Refugees from US-sponsored dirty wars in Guatemala and El Salvador—mostly peasants whose communities had been subjected to scorched-earth policies and the depredations of right-wing death squads—began to pour into the United States in the 1980s. The refugee flood from Honduras didn’t begin until the United States supported a military coup against that country’s elected leftist president in 2009. The youths crossing the border today are often the children and grandchildren of those initial refugees, and are fleeing the endemic violence and economic destruction left behind by the wars and the devastation that resulted from them. In other words, the policies that led to the present “crisis” were promoted over the decades with similar degrees of enthusiasm by Republicans and Democrats.

Second, an enormous demand for undocumented labor had already drawn the parents of many of these children to the United States where they clean houses and yards, wash dishes, and grow and process food. Their underpaid labor helps sustain the US economy. For generations, this country’s immigration policy has focused on using Mexicans and Central Americans as “workers” without granting them legal and human rights. But workers are people and people have children. In other words, the present crisis stems in part from the way our economy depends on separating parents from their children in order to exploit their cheap labor—and then our horror or dismay when they want to be reunited.

Finally, the communities and school systems that the federal government expects to receive the border-crossing youth need more federal support. Many of the locales receiving immigrants are indeed in crisis. If, thanks to federal legislation and federal agencies, these children are being released in large numbers to communities in which schools are already underfunded, then the federal government should guarantee the services that it requires communities to provide them. Instead of spending billions of dollars annually underwriting detention, deportation and the further militarization of the borderlands, it should direct those funds to fulfilling human needs.

Immigrant rights organizations should be criticizing both parties for their policies in Central America (including President Obama’s free trade agenda), their economic and immigration policies (that criminalize workers) and the ways they are pitting immigrant youth against poor Americans in a struggle for scarce resources.
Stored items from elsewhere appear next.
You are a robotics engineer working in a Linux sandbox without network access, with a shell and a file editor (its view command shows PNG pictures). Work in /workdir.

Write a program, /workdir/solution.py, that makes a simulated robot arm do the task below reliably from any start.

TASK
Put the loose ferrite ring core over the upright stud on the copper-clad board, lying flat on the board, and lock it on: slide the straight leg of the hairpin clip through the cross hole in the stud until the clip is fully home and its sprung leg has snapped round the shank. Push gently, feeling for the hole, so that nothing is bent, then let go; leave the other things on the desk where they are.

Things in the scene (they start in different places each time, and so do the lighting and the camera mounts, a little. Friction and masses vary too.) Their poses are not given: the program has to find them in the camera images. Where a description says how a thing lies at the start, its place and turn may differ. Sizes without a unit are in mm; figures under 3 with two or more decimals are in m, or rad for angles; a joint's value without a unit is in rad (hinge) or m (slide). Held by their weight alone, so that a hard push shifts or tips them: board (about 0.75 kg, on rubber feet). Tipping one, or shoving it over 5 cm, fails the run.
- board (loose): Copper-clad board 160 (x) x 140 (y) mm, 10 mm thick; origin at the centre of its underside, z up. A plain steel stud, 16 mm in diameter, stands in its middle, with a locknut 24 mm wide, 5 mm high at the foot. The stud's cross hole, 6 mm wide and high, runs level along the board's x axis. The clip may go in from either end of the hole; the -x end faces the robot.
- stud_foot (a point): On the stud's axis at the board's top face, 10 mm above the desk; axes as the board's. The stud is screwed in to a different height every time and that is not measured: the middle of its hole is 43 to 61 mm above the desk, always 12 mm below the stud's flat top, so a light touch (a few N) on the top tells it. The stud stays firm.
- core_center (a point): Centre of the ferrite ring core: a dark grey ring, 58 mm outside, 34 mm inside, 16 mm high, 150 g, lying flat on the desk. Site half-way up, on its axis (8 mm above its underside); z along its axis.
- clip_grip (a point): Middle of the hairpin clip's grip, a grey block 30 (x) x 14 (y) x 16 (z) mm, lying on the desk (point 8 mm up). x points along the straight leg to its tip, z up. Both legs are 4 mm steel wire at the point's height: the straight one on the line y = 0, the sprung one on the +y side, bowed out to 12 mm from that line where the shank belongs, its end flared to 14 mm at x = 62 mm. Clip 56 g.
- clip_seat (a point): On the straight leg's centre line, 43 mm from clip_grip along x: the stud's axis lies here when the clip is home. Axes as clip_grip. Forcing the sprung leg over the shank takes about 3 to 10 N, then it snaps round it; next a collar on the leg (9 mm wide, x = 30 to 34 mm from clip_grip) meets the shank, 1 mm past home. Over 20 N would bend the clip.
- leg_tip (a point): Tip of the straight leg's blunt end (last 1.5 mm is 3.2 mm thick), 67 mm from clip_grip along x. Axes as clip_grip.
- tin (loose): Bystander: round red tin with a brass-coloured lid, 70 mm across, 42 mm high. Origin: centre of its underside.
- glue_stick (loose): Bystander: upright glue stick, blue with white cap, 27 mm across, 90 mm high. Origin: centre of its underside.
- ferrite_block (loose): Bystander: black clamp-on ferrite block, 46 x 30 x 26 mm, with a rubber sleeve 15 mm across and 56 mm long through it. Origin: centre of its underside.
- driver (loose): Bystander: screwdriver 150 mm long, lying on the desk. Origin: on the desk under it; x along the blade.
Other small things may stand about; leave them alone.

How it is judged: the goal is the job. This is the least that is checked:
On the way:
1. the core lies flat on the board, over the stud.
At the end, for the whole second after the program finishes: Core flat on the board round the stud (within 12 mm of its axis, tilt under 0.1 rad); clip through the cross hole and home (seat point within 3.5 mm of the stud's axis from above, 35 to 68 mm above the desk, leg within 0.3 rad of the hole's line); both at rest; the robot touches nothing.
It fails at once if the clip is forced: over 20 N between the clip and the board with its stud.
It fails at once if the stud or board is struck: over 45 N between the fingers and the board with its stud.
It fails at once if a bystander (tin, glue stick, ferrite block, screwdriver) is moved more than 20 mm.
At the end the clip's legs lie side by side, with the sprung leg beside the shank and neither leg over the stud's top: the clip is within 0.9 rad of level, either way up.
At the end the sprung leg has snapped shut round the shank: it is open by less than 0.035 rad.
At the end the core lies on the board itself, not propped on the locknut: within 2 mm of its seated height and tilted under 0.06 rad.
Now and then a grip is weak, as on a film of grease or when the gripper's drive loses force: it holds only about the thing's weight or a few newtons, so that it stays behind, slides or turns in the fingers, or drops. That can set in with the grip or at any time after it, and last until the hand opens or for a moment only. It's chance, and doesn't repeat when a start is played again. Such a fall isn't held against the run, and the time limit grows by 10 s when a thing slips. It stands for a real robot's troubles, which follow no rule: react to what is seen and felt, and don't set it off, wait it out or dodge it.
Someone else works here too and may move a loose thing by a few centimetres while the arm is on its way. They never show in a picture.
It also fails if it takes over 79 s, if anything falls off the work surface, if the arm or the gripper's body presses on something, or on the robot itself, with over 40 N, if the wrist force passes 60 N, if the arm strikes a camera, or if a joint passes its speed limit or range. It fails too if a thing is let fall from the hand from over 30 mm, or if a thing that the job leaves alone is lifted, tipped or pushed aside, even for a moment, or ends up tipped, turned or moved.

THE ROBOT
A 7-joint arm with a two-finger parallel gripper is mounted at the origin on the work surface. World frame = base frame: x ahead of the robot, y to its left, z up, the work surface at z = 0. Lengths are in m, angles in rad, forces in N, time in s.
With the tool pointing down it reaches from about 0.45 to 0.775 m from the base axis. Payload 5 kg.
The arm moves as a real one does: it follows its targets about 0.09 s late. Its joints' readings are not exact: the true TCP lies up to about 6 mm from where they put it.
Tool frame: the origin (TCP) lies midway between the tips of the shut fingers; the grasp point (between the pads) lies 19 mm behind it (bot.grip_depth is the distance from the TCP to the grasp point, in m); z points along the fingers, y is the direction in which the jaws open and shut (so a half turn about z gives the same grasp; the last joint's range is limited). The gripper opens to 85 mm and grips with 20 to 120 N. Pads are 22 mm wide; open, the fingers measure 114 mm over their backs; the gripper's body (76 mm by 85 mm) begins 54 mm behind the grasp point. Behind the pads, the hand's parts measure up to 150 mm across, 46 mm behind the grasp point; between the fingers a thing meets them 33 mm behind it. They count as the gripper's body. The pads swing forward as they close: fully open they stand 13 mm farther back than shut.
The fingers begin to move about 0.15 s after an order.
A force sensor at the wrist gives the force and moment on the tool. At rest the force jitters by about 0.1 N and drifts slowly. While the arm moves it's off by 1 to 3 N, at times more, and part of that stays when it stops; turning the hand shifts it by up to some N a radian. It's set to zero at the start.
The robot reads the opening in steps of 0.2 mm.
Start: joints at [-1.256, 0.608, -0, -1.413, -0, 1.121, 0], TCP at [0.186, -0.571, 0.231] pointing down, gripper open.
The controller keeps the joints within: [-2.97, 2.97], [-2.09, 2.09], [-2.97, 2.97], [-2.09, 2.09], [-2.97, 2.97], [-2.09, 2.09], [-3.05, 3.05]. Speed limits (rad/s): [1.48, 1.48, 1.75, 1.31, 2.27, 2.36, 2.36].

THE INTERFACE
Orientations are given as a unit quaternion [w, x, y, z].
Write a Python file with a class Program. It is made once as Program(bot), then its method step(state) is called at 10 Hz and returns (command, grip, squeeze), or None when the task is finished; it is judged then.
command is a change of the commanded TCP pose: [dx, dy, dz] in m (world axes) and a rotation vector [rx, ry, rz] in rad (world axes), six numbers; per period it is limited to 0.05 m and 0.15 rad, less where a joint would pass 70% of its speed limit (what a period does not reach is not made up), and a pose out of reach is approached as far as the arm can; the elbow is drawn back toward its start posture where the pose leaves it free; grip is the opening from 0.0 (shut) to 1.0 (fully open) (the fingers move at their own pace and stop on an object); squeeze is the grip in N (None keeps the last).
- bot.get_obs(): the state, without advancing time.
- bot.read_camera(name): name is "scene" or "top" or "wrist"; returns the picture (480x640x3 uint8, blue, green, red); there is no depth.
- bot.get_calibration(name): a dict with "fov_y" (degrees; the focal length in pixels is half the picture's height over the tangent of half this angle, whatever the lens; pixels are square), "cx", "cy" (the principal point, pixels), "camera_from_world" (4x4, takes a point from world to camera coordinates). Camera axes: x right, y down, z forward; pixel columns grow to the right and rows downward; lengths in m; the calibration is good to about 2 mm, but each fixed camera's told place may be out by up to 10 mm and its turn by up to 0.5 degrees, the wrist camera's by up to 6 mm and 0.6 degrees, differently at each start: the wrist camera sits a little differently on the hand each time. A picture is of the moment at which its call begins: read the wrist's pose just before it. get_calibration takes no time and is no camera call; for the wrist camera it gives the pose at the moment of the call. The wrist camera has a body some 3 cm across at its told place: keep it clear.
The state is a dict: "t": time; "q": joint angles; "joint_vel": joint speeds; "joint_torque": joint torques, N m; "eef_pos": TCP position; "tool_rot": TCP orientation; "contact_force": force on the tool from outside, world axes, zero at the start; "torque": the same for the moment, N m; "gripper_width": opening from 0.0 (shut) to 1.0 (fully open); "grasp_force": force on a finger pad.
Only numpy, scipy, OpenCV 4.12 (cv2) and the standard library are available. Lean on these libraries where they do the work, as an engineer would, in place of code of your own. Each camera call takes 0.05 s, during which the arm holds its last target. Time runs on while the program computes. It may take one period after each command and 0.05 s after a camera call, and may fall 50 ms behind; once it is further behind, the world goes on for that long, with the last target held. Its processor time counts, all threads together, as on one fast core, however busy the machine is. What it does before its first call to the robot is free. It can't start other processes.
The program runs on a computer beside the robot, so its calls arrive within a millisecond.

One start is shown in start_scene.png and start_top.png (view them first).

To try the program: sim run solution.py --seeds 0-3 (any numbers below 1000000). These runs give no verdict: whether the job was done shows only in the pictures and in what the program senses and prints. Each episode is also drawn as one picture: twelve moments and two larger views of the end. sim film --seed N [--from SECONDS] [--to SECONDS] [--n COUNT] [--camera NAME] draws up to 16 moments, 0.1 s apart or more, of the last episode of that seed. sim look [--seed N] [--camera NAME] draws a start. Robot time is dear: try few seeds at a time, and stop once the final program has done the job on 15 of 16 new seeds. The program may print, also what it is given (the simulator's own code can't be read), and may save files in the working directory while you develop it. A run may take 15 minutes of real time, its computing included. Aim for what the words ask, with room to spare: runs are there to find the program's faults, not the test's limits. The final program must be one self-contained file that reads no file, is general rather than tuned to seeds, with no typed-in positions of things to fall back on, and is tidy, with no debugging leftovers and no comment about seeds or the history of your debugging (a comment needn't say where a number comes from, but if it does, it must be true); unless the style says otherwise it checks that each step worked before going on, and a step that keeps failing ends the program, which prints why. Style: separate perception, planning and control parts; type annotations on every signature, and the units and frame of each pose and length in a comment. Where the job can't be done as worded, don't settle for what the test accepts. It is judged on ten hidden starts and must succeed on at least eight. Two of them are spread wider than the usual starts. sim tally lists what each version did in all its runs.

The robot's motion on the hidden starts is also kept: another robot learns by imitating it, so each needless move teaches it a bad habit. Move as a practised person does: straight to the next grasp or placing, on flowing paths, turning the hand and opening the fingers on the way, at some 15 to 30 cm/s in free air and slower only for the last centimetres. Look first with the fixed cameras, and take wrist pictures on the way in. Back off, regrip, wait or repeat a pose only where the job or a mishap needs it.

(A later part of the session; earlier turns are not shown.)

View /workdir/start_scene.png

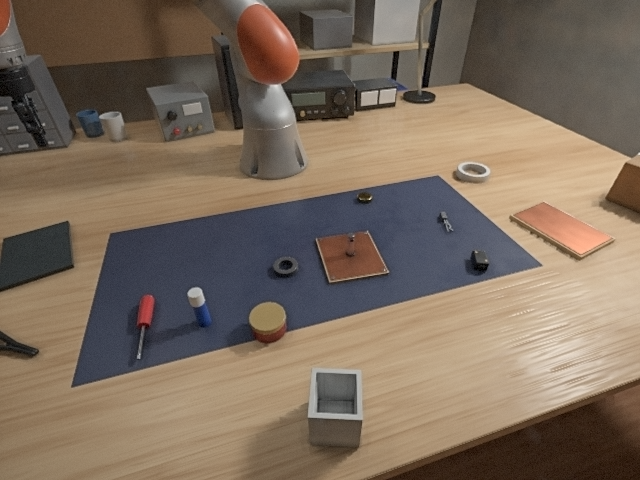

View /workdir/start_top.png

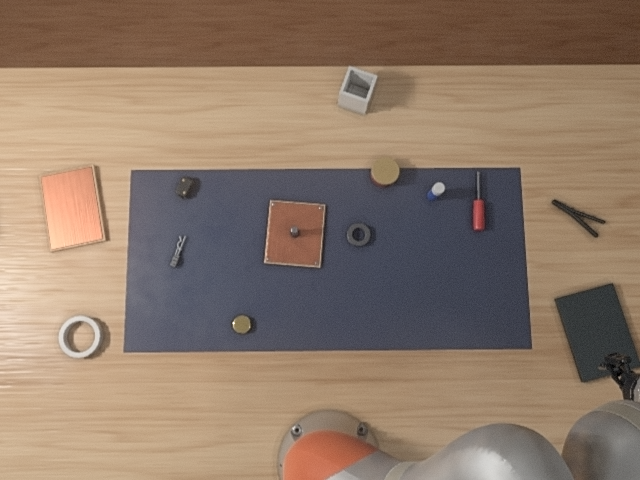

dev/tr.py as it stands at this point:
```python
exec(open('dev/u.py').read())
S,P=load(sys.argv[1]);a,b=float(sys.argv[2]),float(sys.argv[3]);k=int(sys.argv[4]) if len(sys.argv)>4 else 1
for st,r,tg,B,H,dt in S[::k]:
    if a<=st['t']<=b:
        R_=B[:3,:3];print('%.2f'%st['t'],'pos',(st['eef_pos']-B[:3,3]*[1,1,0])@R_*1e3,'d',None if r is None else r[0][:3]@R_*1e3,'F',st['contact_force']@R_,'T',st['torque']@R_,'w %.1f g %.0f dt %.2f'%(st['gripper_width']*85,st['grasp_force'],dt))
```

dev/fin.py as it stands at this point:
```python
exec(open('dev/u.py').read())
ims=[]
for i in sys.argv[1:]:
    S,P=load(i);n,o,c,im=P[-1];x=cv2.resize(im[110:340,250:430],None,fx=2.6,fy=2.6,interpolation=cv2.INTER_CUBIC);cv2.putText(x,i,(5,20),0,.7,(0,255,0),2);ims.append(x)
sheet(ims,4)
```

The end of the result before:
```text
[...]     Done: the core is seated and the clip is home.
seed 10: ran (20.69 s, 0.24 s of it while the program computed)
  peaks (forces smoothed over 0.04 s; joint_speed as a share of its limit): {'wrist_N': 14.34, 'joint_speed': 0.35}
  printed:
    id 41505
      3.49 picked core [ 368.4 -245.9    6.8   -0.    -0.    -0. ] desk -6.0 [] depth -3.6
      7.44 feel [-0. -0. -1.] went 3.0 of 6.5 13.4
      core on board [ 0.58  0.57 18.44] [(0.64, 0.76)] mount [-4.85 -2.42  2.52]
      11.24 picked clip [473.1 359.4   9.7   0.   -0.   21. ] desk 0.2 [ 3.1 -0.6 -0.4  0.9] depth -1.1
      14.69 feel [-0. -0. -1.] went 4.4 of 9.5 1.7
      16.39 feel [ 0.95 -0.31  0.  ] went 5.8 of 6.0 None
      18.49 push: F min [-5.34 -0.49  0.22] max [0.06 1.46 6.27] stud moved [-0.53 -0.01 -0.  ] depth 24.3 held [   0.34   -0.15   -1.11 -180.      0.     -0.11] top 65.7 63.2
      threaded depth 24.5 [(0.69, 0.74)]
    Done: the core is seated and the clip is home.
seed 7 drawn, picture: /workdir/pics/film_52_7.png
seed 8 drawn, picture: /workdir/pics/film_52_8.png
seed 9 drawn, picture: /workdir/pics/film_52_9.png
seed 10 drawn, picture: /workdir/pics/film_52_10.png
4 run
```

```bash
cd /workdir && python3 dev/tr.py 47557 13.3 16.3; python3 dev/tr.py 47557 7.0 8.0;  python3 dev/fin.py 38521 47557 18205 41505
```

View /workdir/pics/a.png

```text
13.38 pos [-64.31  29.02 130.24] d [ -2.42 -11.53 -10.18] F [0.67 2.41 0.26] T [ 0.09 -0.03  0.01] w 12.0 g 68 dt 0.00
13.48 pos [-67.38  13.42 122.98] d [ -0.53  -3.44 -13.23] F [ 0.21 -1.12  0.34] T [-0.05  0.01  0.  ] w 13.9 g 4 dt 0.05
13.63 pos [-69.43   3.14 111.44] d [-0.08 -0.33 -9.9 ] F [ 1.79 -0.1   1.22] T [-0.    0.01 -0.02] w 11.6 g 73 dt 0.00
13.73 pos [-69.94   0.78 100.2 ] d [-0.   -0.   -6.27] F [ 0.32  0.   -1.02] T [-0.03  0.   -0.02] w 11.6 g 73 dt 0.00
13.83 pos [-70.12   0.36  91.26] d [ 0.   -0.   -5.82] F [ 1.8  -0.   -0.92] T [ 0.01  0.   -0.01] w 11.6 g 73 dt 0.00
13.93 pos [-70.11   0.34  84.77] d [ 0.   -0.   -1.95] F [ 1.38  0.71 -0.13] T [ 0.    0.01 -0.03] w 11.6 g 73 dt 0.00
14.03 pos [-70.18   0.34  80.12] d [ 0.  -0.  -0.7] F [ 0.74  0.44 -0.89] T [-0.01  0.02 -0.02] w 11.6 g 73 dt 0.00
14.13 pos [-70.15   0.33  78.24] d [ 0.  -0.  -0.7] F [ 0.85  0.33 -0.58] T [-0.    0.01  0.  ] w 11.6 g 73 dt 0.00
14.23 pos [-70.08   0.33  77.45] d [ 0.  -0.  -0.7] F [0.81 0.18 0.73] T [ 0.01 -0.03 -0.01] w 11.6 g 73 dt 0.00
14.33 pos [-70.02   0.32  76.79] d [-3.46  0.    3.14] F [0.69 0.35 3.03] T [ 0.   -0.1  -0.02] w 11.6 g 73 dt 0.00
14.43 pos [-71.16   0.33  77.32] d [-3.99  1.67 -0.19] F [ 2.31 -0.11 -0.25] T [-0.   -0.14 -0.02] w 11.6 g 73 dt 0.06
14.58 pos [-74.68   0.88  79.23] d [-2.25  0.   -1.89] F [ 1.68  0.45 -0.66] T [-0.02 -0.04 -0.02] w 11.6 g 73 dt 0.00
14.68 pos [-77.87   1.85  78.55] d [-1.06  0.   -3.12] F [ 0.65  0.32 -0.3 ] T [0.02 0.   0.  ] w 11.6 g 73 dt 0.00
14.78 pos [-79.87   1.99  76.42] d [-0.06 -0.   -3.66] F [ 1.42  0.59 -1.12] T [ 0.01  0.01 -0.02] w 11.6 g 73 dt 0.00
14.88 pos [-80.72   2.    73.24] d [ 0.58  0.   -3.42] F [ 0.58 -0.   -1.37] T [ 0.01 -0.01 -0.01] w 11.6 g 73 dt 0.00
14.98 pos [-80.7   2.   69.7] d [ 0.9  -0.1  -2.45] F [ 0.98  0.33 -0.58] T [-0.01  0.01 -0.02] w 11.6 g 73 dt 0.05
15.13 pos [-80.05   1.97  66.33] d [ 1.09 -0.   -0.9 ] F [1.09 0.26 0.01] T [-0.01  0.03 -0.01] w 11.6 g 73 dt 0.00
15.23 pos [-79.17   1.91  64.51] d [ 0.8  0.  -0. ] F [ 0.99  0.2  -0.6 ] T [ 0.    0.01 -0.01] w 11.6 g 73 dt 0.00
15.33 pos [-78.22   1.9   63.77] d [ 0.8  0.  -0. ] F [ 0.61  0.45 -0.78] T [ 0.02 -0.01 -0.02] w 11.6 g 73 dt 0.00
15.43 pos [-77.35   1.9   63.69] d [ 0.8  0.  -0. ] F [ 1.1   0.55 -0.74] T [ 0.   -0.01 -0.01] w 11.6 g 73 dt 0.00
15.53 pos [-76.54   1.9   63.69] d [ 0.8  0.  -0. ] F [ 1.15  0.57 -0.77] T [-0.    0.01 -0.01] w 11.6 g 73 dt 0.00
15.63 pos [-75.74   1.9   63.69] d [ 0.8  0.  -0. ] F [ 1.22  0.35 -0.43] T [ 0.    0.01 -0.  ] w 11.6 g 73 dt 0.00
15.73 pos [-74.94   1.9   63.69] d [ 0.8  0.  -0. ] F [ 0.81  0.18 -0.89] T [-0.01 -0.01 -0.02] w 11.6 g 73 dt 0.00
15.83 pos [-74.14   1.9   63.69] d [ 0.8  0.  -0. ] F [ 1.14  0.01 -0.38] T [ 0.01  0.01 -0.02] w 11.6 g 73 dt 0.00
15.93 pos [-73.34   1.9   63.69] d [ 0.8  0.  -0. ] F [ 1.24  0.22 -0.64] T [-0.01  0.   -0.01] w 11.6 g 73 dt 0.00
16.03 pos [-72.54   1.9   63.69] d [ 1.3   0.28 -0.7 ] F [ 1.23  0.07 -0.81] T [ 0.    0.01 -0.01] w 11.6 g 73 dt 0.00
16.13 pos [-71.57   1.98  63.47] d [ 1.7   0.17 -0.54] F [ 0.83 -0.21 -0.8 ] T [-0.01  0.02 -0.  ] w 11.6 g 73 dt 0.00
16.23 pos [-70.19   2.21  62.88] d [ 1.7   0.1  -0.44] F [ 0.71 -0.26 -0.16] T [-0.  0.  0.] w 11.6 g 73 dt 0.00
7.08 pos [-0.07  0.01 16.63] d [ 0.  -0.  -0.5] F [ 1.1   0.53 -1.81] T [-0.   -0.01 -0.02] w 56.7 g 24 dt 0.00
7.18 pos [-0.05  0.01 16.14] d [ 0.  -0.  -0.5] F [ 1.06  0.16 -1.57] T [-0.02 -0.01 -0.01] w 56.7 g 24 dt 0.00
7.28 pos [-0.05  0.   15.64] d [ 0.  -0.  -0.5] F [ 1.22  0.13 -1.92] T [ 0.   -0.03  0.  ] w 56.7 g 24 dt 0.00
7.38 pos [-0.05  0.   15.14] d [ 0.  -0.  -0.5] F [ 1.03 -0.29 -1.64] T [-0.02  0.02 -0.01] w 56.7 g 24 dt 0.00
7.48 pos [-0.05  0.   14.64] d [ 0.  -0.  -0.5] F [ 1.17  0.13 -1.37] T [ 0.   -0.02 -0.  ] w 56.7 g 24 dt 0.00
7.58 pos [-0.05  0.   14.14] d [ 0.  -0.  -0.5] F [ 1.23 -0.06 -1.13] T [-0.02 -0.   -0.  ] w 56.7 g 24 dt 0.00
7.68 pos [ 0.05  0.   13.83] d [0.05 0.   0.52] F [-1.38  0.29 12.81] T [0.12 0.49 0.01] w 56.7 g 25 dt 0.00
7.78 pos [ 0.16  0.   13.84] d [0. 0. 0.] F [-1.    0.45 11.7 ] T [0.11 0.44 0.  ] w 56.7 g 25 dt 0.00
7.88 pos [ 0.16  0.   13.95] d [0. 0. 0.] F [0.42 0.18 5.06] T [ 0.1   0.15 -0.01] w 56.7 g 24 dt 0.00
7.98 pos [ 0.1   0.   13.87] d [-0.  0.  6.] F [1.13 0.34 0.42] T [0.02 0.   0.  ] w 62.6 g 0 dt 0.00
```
Of course, that’s not how the story is being told. Instead, our politicians, the media and various organizations have simply been posturing. Arguments that take the “humanitarian” position and those that use the “crisis” to try to undermine the administration’s flimsy gestures towards relief for undocumented youth, as well as those that protest the potential impact on communities like Lynn, are sadly incomplete. We are in the midst of a series of crises that are perfectly real. They just aren’t the ones that either side is talking about.